The house was spotless. I didn’t have the heart to lay off the cleaner, but everything she did I did over again as soon as she’d gone, and a bit more besides. The rest of my time was spent exercising (swimming in the sea, or running on the country roads), reading, and messing about on my computer. That was when Tom was in school; when he was home I concentrated on giving him the best time I possibly could. He got a bike; so did I. He asked for a PlayStation for Christmas; now I’m a gamester too. Soon we added a dog to the family: my son assured me that we were the only household in the village without one . . . a distinction that was okay by me . . . and kept on raising the subject, until I raised a hand in surrender. His name is Charlie, he’s a golden Labrador retriever and he is, I swear, the only dog I’ve ever known with the ability to frown when he’s puzzled about something, which, being essentially thick, he is quite often.
The one thing I did not go looking for was a man. Tom’s a good boy in many ways, not least in that he doesn’t talk much about his father. Whatever his current level of understanding about death, he knows that he’s not coming back, and he’s come to terms with it. I’m sure he was helped by the fact that Oz was only in his life for around a year, but still, he keeps his picture by the side of his bed, and that’s nice. I don’t know if he’s waiting for me to fill the vacancy, but if he is, I’m afraid I’m going to have to let him down on that one. Two people, one dog: that’s our family and that’s how it’s going to stay. Sex? Twice in all that time, and the first time barely counted. Emotionally, I still haven’t left the Algonquin; maybe I never will.

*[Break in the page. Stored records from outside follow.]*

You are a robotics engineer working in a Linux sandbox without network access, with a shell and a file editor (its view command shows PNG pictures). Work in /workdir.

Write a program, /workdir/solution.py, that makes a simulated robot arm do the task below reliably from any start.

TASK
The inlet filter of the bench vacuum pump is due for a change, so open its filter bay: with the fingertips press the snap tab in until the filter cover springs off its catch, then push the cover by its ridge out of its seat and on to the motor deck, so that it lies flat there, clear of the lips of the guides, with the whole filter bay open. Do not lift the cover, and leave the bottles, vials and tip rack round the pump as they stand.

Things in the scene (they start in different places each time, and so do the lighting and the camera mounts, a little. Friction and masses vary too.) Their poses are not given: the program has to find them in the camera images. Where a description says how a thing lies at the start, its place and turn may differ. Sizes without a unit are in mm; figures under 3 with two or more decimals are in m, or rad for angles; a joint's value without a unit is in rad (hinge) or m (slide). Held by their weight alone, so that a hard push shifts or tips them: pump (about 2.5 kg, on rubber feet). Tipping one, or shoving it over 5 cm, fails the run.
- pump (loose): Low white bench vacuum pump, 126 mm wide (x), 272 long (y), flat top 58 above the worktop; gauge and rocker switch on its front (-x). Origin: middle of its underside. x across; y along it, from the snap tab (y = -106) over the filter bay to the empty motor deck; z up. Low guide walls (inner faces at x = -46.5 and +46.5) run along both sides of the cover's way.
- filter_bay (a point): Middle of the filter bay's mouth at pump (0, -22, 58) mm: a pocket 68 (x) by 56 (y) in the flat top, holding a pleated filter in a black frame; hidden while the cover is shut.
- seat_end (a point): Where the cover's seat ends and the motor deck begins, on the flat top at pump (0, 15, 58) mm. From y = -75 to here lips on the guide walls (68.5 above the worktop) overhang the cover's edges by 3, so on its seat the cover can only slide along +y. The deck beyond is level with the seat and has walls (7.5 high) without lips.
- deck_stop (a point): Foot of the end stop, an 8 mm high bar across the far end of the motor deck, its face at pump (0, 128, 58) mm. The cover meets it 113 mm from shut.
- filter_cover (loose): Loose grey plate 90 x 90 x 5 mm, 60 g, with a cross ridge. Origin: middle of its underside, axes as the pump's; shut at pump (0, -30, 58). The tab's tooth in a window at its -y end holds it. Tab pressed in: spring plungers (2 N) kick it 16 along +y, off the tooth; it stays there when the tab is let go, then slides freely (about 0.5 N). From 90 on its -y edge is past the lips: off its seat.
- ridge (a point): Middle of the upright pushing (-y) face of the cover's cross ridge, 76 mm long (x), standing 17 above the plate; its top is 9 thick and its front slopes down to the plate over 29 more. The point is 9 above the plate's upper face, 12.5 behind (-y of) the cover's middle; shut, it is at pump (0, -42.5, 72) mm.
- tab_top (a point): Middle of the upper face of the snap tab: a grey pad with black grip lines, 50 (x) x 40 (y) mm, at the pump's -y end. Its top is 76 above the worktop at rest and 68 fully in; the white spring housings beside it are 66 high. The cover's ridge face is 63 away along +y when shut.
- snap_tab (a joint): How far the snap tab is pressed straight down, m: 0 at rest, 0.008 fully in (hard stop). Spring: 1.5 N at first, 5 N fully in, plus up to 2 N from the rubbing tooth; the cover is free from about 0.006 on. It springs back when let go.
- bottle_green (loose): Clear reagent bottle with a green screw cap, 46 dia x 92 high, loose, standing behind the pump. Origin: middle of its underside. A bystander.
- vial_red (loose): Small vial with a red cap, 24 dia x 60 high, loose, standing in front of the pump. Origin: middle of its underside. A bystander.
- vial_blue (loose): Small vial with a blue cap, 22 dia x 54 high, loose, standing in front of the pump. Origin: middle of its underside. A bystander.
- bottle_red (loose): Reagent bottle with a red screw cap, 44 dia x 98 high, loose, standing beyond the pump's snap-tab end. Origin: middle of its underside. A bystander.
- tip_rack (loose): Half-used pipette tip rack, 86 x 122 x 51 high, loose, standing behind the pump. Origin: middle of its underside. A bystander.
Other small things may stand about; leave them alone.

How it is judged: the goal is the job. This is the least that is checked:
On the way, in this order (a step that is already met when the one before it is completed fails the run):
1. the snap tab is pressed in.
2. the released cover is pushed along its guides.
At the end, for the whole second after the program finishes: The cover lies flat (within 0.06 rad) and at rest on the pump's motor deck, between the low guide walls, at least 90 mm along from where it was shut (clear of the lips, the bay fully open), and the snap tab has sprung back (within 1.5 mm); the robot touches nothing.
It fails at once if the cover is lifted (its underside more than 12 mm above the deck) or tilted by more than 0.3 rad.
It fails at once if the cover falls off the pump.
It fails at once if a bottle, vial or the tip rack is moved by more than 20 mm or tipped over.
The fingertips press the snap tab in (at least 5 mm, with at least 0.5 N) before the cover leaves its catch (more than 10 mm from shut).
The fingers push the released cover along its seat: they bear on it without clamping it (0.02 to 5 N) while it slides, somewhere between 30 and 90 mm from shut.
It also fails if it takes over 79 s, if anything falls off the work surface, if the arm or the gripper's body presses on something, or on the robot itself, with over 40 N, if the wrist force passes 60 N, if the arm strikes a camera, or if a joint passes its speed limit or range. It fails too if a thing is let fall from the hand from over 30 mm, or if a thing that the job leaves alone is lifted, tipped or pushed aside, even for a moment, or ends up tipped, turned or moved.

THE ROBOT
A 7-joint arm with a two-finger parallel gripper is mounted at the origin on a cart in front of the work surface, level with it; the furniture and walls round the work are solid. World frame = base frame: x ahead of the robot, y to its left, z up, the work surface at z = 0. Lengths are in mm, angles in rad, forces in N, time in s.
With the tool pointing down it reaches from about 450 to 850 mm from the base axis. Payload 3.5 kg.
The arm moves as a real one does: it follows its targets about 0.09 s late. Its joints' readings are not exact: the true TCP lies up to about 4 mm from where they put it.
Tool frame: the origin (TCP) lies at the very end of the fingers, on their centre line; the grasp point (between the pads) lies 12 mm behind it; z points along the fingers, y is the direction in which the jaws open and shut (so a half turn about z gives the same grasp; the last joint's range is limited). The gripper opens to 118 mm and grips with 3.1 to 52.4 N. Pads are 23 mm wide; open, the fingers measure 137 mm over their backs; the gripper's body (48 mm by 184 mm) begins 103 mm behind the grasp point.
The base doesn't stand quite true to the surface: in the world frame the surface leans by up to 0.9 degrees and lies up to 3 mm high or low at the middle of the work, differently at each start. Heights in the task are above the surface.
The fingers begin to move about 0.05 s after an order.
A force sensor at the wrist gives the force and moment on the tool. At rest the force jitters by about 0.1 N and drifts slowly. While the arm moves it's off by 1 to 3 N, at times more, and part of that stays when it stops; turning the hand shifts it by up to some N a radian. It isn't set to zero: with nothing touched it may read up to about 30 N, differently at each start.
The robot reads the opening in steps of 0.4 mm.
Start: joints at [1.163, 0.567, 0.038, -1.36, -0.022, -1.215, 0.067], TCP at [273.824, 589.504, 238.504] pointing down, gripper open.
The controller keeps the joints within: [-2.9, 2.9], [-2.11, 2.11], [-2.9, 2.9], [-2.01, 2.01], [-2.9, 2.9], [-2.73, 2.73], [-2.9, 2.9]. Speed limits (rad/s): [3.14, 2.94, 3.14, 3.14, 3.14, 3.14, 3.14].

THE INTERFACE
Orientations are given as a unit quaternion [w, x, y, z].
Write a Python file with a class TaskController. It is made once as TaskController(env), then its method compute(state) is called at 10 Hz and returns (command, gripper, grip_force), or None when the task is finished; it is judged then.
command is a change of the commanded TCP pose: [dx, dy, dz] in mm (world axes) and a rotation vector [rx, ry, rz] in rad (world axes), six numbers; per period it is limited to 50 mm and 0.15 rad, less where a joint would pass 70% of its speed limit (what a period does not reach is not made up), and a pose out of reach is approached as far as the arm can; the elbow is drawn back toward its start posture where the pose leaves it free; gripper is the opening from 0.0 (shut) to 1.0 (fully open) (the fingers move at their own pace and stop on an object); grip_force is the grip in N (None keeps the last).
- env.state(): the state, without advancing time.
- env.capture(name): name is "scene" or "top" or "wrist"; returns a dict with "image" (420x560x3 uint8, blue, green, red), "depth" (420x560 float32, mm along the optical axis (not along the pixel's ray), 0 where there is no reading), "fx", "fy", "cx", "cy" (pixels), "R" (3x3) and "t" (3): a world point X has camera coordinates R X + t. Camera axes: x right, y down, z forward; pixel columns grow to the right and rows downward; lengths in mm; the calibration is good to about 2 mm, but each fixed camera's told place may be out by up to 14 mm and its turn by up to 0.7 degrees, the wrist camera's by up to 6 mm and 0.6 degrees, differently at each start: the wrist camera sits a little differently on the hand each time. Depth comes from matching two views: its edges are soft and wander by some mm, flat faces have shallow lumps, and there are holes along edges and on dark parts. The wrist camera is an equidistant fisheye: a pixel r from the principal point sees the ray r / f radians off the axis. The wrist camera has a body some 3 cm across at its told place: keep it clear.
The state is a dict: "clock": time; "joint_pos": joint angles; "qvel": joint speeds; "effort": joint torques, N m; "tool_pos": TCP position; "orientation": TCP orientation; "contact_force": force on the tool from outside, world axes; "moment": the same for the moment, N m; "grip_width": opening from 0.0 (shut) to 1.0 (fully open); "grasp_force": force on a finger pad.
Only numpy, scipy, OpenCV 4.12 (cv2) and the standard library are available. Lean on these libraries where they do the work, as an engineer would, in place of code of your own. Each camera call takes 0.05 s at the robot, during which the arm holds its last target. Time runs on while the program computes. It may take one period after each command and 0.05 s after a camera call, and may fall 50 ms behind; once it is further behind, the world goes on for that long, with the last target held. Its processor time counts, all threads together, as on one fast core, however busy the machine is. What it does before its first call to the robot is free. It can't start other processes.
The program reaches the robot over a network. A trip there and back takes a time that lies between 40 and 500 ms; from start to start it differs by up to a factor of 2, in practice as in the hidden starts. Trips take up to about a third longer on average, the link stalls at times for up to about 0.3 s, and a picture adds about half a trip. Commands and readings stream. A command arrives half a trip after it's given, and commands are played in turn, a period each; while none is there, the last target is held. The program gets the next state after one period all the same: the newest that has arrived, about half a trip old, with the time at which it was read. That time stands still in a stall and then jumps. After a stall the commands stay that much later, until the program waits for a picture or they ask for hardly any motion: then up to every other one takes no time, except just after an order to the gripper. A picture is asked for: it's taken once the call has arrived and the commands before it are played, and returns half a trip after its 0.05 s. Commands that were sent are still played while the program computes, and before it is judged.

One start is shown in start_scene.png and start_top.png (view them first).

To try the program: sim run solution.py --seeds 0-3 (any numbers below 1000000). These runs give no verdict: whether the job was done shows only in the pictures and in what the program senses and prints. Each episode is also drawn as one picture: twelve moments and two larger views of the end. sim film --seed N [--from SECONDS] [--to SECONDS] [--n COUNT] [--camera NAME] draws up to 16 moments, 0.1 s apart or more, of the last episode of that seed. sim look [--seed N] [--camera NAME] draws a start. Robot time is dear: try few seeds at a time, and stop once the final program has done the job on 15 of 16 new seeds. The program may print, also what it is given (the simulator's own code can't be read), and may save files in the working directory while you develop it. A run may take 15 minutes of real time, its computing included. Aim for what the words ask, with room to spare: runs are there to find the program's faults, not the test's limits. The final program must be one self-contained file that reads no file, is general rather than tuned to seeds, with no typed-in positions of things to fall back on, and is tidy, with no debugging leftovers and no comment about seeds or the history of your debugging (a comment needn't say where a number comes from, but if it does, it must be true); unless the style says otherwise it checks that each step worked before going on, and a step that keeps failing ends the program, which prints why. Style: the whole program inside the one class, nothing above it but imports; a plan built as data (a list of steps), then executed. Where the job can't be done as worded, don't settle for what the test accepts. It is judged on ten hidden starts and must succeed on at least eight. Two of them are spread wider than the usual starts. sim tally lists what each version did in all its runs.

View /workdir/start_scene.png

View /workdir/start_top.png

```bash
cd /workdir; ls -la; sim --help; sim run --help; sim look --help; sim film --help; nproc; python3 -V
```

Unlike my auntie Ade; she’s spent her life moving from one ship in the night to another. She passed the seventy mark a couple of years ago, and yet she insisted that the fancy still took her until she hit that number. It may have been all in her mind, but somehow I doubt it.
Her phone call, six months ago now, took me by surprise, and her announcement even more so. My son answered, when it rang: most of the calls we receive are for him. He keeps nagging me about a mobile, but I don’t reckon he’s quite ready for that yet. After a few seconds he switched to English. ‘Yes, this is Tom. Yes, Mum’s in.’ He passed me the handset with the Catalan raised eyebrows and the shrug he’s picked up at school. The boy’s going native.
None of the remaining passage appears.